Over 100,000 Americans suffer from chronic pancreatitis, a progressive inflammatory disease characterized by abdominal pain and permanent damage to the pancreas. Most studies report excessive alcohol consumption as the major risk factor for adult-onset chronic pancreatitis. However, according to Dr. Whitcomb, who also is chief of the Division of Gastroenterology, Hepatology and Nutrition, only 3 percent of individuals who are alcoholics develop chronic pancreatitis, suggesting a pancreas-specific risk factor.

The study was conducted over 10 years and involved more than 2,000 patients, all of whom underwent DNA testing in a study funded by the National Institutes of Health. Researchers discovered that there was a common DNA variant on the X chromosome that is present in 26 percent of men without pancreatitis, but jumps to nearly 50 percent of men diagnosed with alcoholic pancreatitis. Women have two X chromosomes, so most women with the high-risk DNA variant on one X chromosome appear to be protected from alcoholic chronic pancreatitis by the other X chromosome, if it is normal. Men have one X chromosome and one Y chromosome, so if they inherit a high-risk X chromosome, there is no protection.

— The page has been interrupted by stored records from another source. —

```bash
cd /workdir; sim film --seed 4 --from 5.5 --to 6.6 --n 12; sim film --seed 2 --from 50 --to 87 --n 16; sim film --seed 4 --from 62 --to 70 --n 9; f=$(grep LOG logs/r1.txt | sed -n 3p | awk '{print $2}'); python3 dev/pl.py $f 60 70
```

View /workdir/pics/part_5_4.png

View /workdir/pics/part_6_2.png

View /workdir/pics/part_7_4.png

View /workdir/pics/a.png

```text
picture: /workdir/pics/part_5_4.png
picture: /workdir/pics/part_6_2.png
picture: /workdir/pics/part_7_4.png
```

The factor on chromosome X does not appear to cause pancreatitis, but if pancreatic injury occurs for any reason such as gallstone pancreatitis or abdominal trauma, it is more likely that the person will develop chronic pancreatitis -- especially if they also drink alcohol.

"This information is important because the high-risk chromosome can be identified in patients who drink and have early signs of pancreatic injury," said Dhiraj Yadav, M.D., M.P.H., associate professor of medicine, Division of Gastroenterology, Hepatology and Nutrition at Pitt, and a co-investigator on the study. "If pancreatic injury and acute pancreatitis occur, patients must stop drinking immediately."

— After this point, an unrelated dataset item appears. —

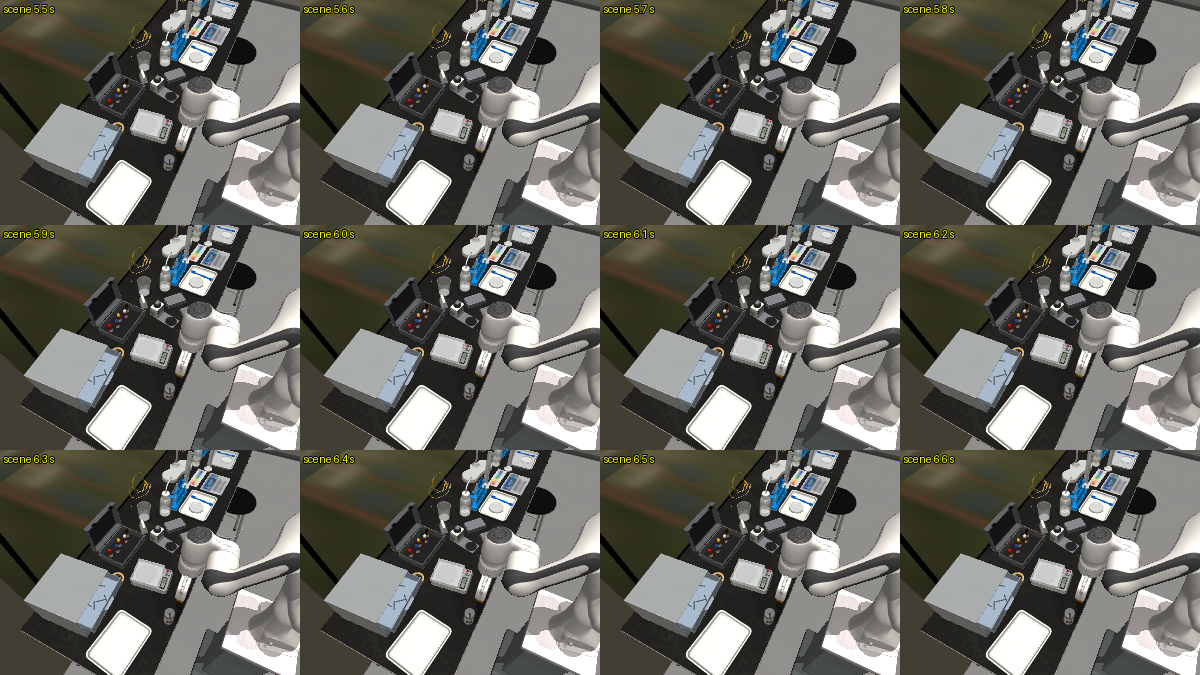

Nationally, 16 percent of men drink alcohol at levels defined by the National Institute on Alcohol Abuse and Alcoholism as high risk. Twenty-six percent of these men who drink heavily are at high risk of chronic pancreatitis following pancreas injury. Only 10 percent of women drink alcohol at dangerous levels, and of these only 6 percent have the X chromosome variant on both X chromosomes.

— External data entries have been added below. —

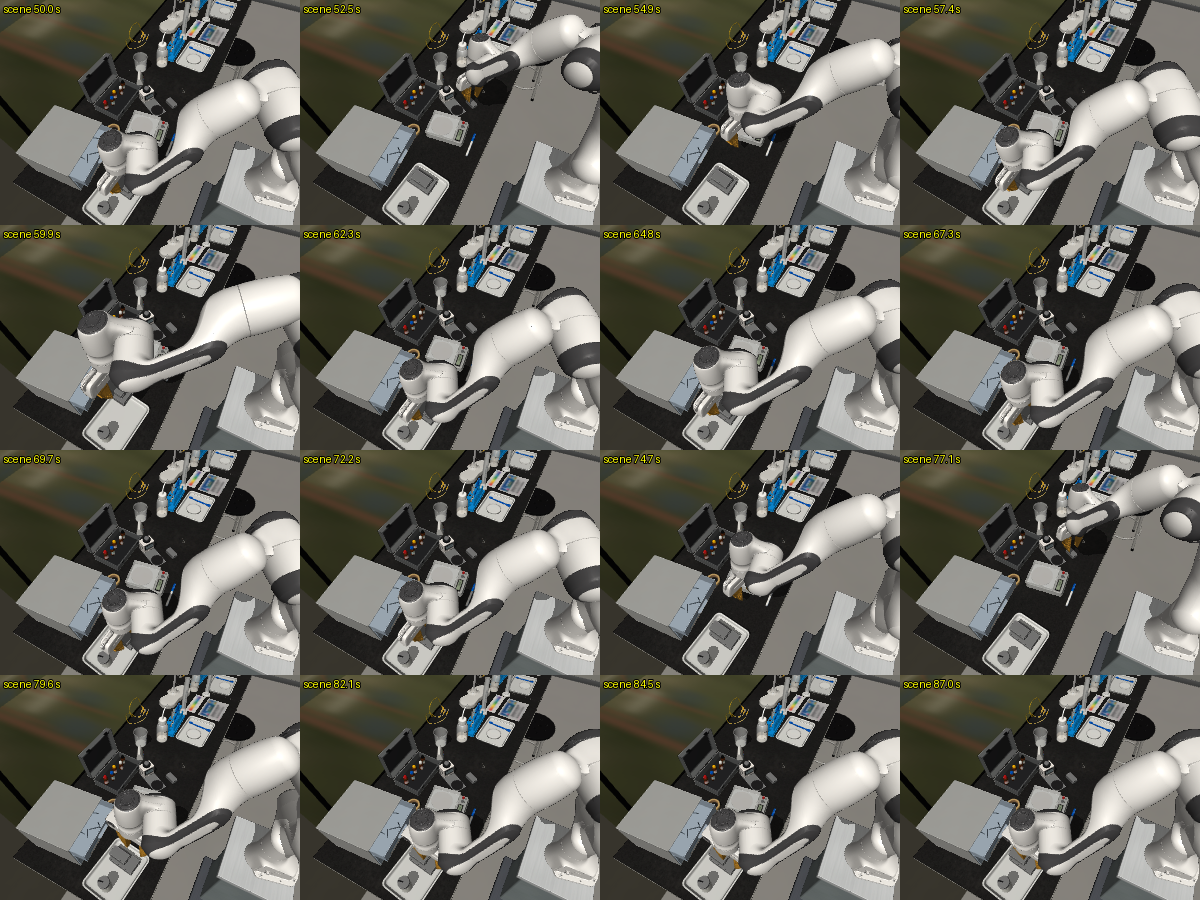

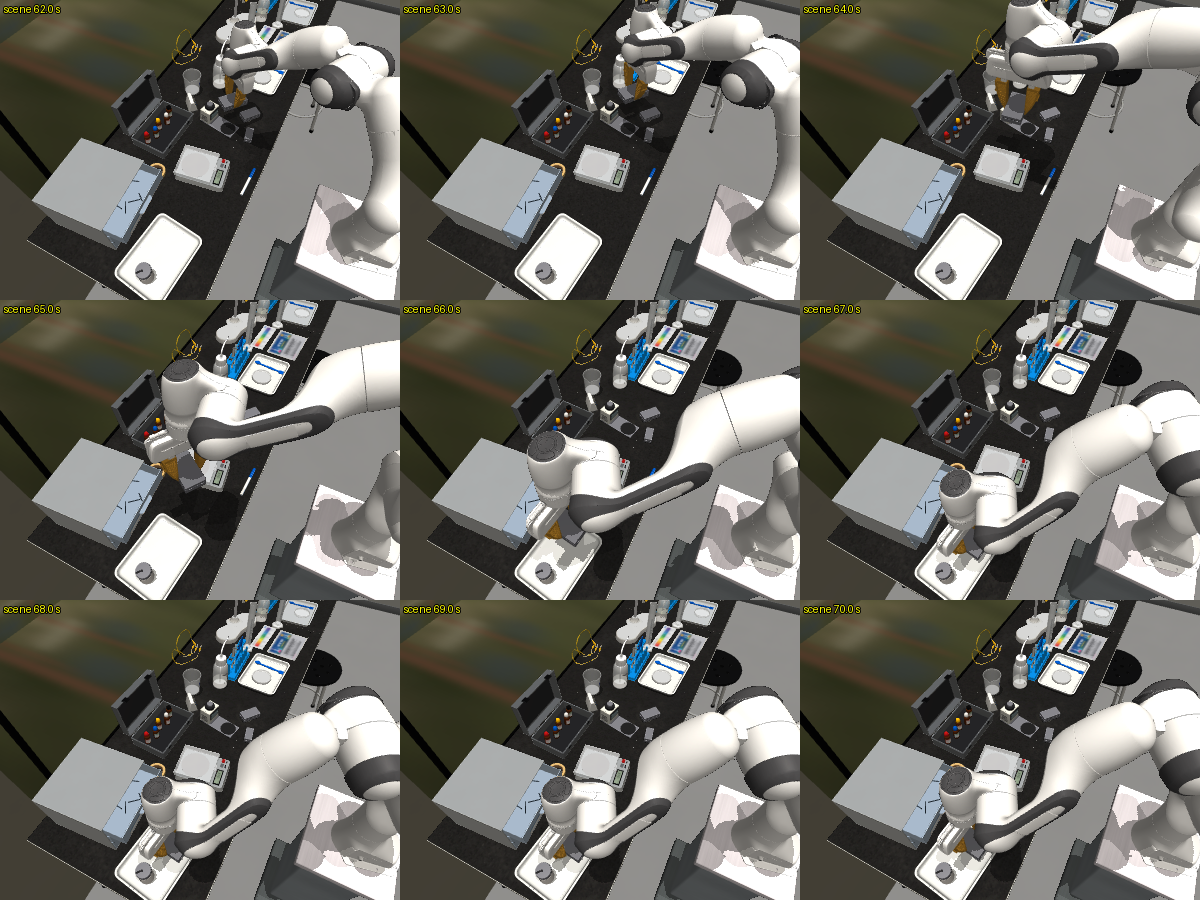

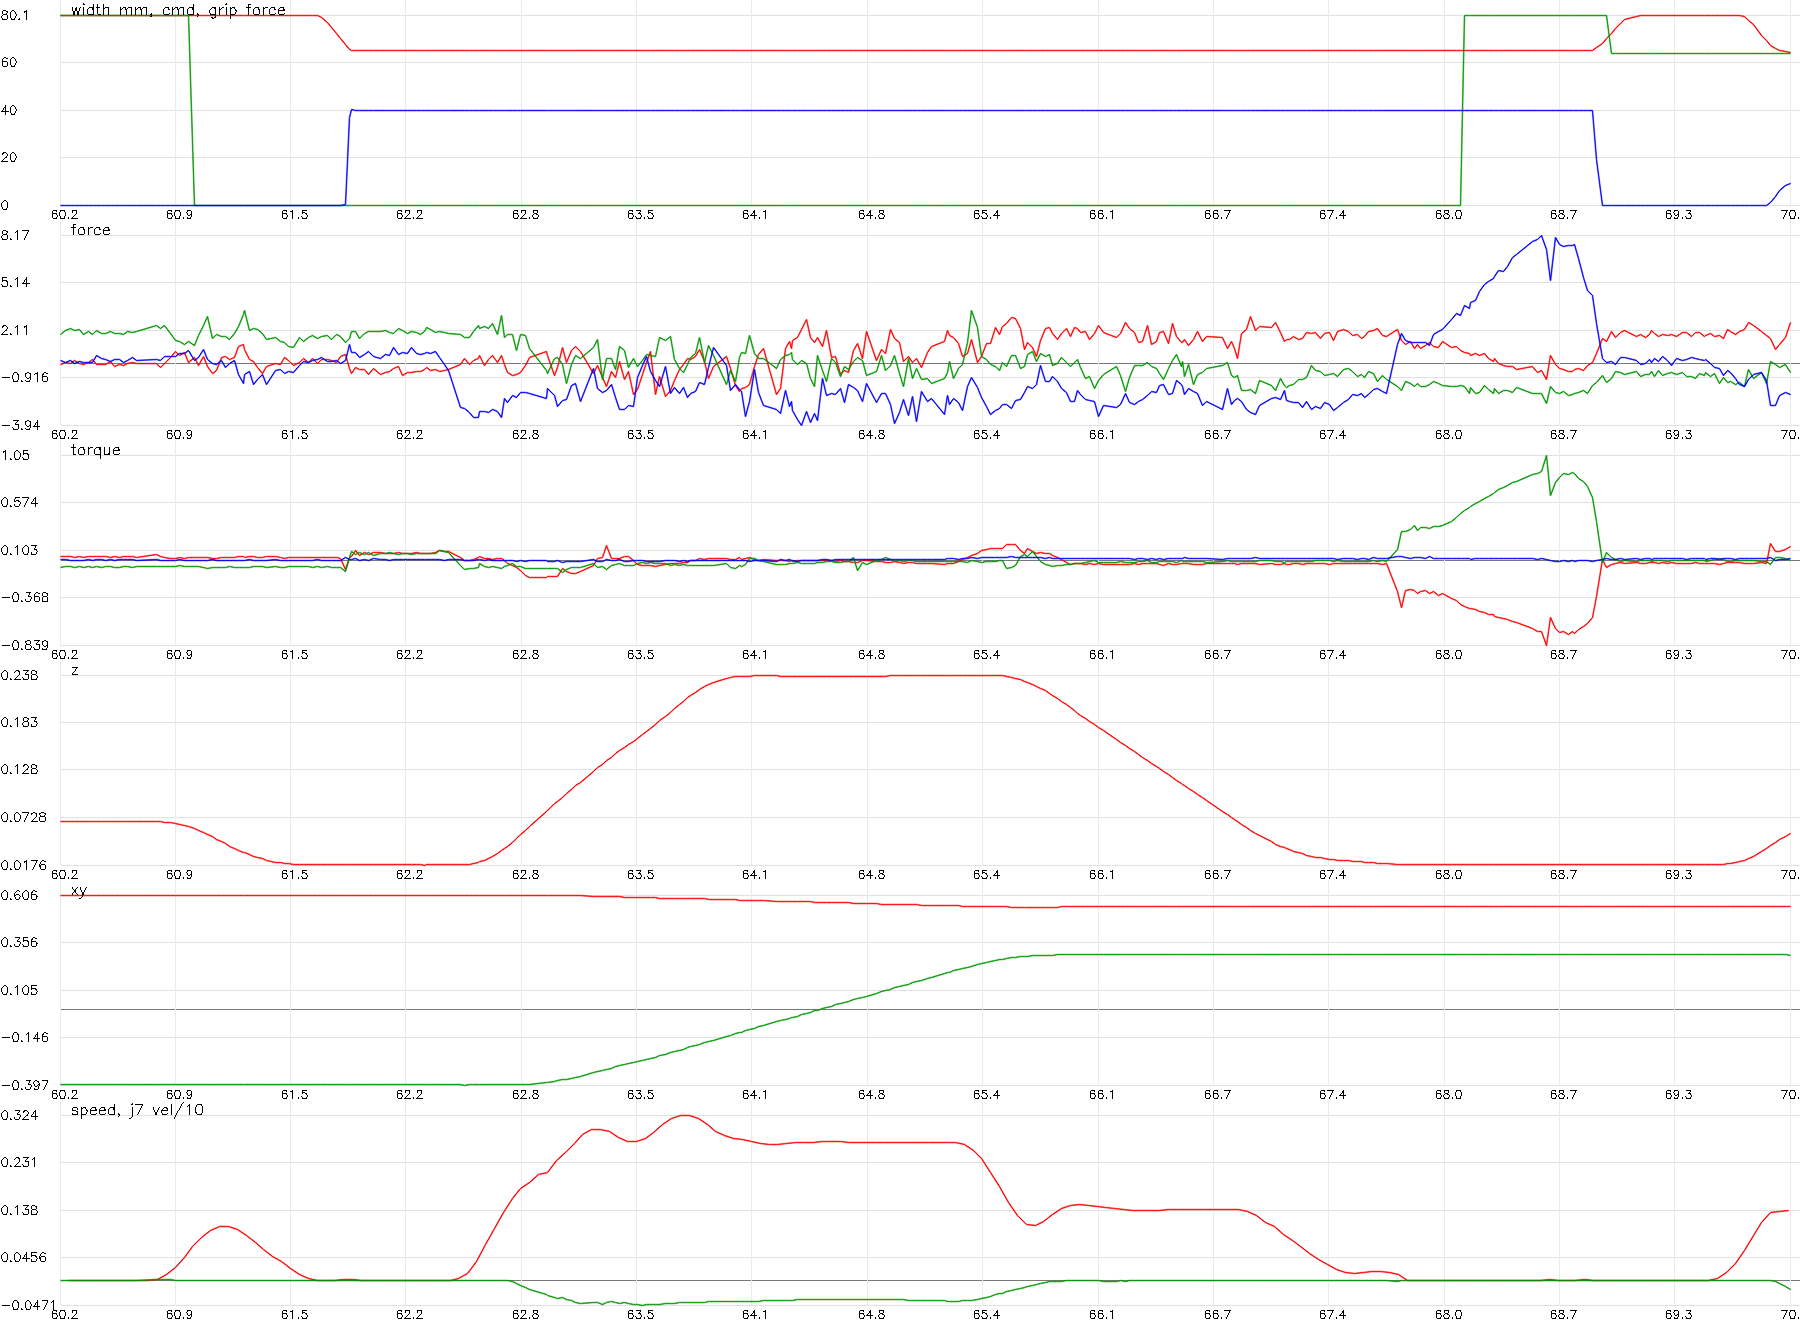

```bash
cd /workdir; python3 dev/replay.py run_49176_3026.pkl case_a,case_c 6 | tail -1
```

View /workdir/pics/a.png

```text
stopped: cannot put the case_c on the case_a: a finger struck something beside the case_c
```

"Previous discoveries show that chronic pancreatitis without alcohol involvement has a strong genetic link. This helps to eliminate the previous stigma that patients with chronic pancreatitis must also be heavy drinkers," added Dr. Whitcomb. "This study proves that there is a genetic element to the disease."

Referrals of at-risk patients are welcome at UPMC and other large academic centers. The Pancreas Clinic within the UPMC Digestive Disorder Center is designed to evaluate patients using genetic and other data to provide treatment that is individualized to each patient. In addition to clinical care, the physician-scientists who staff this clinic are actively involved in teaching physicians and trainees the art and science of personalized medicine for chronic pancreatitis.

Collaborators on this study include Bernie Devlin, Ph.D., Adam Slivka, M.D., Ph.D., Dhiraj Yadav, M.D., M.P.H., Randall E. Brand, M.D., Vijay Singh, M.D., Alyssa M Krasinskas, M.D., all of the University of Pittsburgh; Jill P. Smith, M.D., of Pennsylvania State -- Hershey; John P. Neoptolemos, M.D., of the University of Liverpool; Markus M. Lerch, M.D., of the University of Greifswald; and others.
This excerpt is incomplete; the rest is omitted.